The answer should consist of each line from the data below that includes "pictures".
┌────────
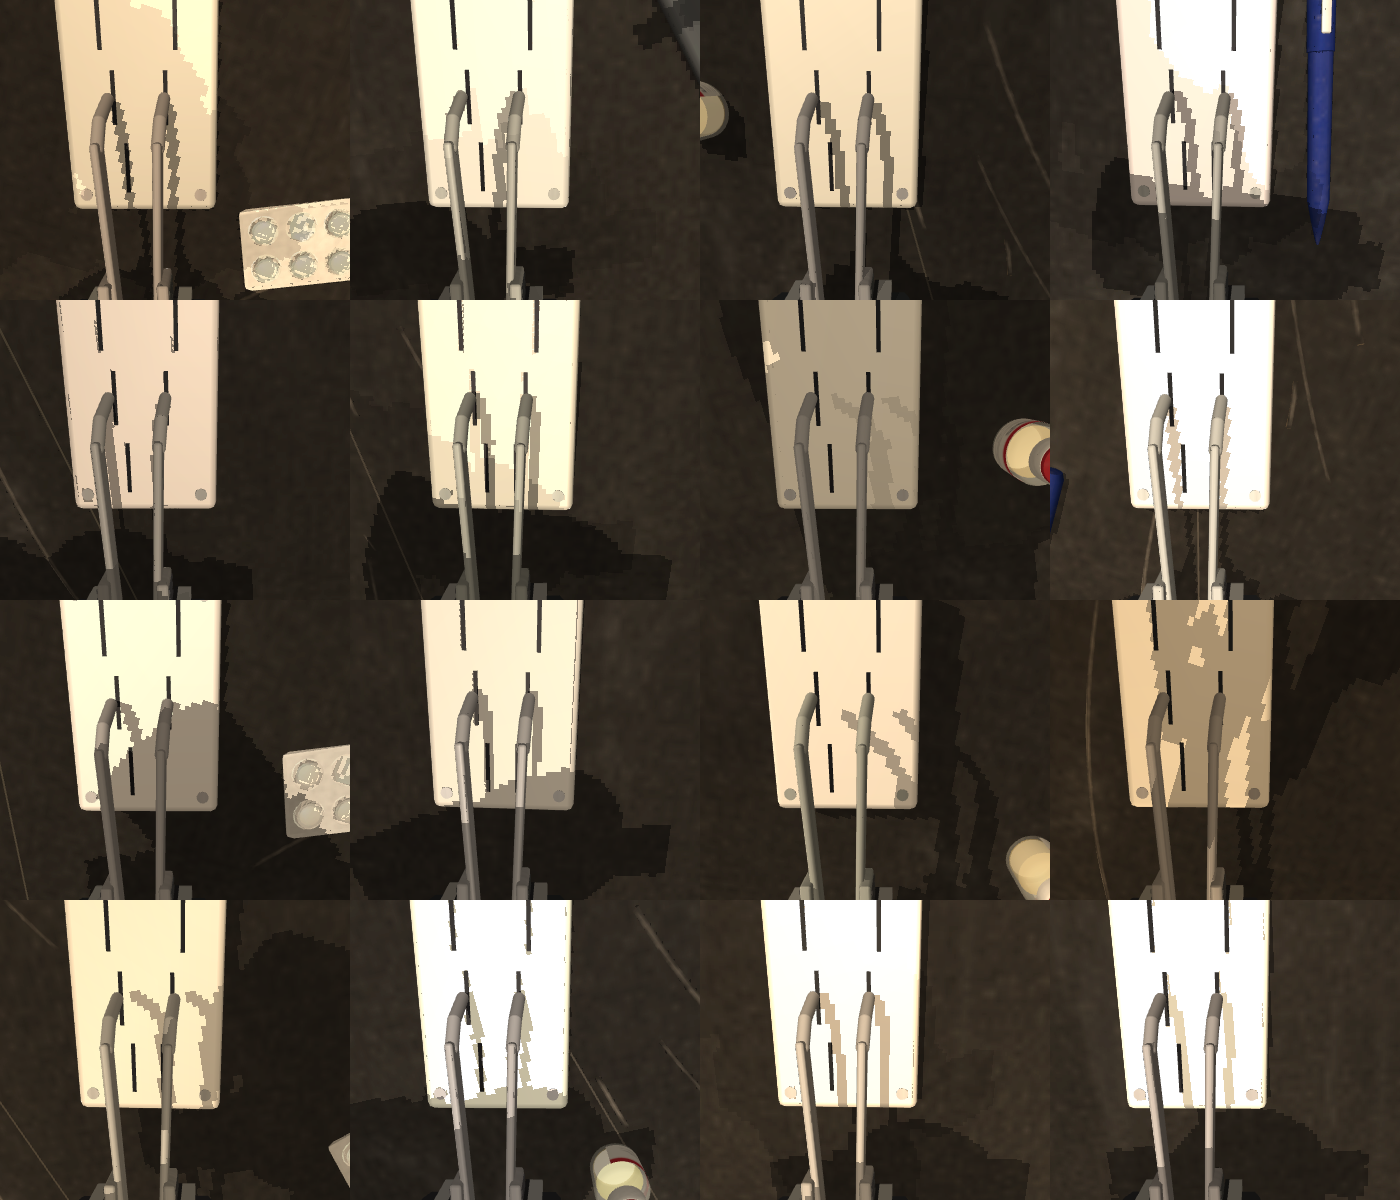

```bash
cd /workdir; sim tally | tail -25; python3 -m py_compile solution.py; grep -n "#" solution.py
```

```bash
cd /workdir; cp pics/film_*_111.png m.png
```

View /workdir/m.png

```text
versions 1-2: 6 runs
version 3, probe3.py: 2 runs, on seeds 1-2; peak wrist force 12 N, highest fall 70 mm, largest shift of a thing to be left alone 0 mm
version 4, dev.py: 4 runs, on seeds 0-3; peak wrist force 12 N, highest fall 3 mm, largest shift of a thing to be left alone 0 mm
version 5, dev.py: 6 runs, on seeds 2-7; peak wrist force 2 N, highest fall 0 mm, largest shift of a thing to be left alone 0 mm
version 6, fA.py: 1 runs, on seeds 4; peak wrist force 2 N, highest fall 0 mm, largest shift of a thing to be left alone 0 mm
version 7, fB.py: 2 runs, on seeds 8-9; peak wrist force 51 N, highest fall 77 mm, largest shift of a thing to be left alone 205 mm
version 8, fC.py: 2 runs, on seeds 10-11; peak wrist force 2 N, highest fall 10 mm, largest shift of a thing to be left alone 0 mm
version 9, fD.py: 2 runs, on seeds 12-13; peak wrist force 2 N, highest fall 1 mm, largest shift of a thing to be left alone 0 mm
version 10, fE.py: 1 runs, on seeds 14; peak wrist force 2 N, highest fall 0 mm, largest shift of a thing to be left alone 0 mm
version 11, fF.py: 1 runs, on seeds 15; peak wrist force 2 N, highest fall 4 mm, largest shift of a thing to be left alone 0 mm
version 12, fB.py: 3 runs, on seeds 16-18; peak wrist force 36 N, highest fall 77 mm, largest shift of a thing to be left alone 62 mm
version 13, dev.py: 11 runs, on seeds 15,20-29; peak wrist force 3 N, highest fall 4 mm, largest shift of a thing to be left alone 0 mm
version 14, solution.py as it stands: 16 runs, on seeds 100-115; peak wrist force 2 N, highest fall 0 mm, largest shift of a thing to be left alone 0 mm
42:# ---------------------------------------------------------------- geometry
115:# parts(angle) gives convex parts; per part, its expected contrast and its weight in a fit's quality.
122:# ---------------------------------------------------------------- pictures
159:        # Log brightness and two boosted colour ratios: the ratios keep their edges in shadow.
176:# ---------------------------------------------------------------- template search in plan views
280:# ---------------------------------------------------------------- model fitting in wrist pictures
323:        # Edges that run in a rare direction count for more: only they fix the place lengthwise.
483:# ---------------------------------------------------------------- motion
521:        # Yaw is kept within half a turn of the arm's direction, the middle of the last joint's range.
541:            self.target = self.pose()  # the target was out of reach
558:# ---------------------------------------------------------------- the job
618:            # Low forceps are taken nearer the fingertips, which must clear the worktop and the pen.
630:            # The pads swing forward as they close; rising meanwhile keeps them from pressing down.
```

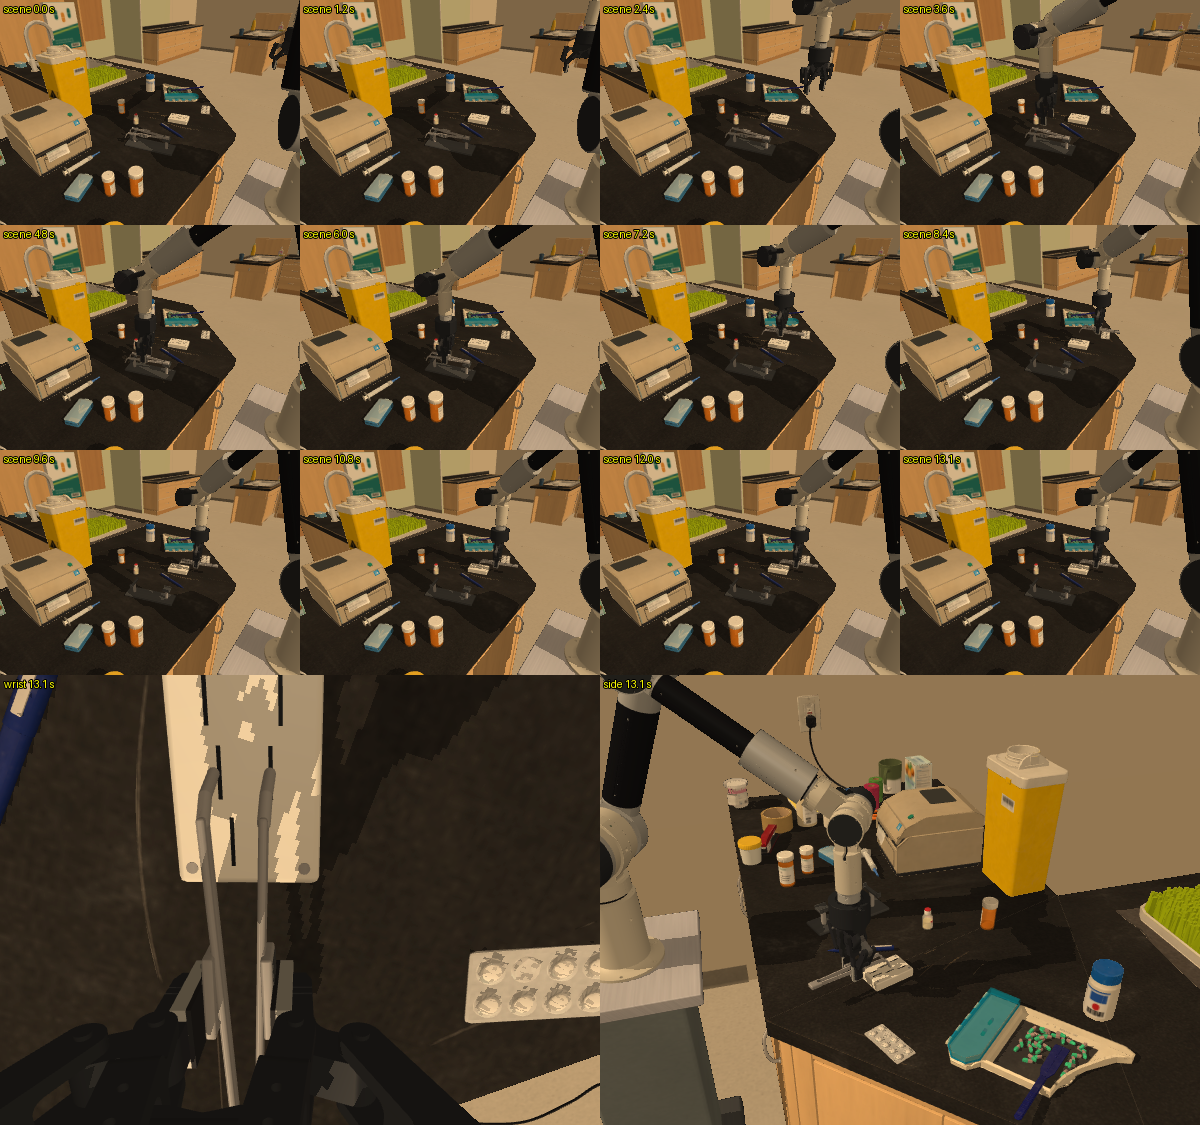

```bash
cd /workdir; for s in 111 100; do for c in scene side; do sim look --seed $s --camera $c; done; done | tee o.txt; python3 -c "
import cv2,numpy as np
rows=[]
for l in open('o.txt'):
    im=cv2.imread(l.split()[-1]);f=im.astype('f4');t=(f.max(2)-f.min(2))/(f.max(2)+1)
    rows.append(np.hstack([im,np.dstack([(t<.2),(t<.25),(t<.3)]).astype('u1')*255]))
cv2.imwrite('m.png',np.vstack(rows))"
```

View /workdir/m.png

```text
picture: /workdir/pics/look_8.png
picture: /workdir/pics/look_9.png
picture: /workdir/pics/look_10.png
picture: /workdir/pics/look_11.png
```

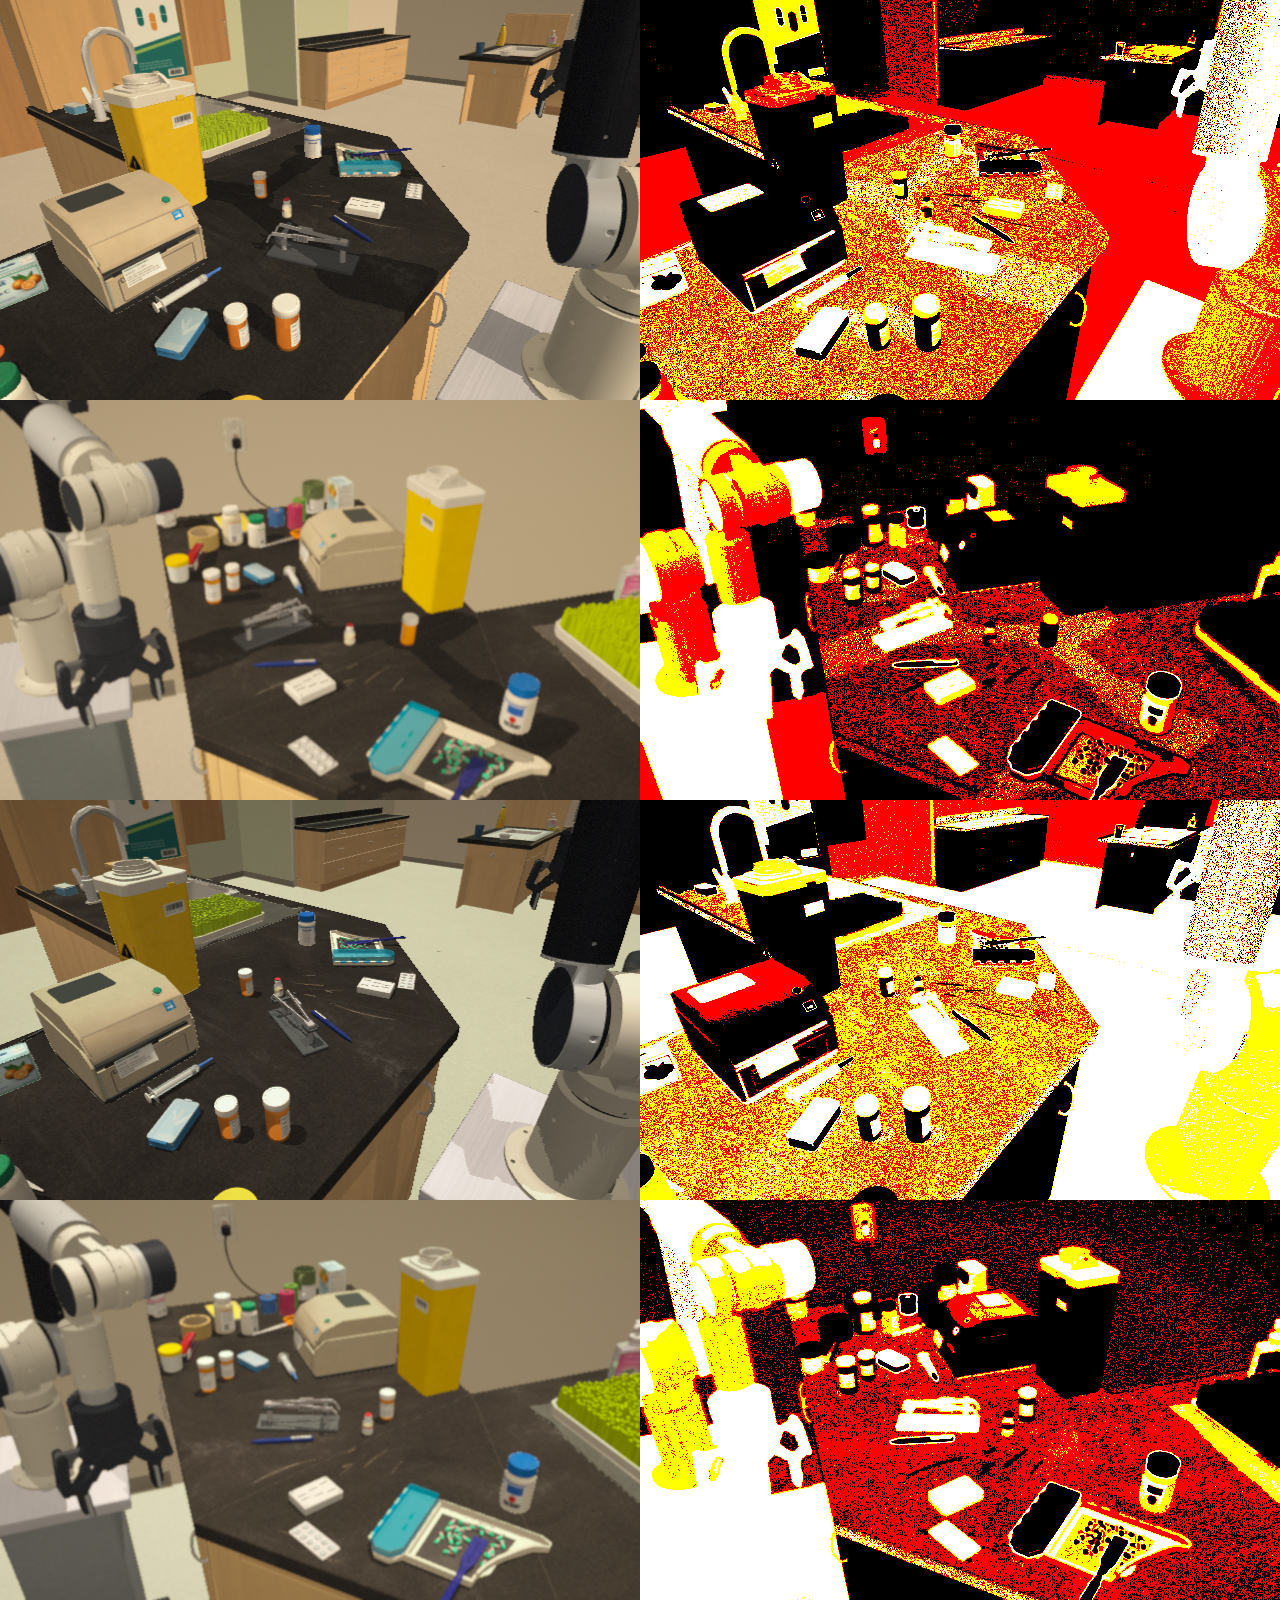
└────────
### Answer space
122:# ---------------------------------------------------------------- pictures
280:# ---------------------------------------------------------------- model fitting in wrist pictures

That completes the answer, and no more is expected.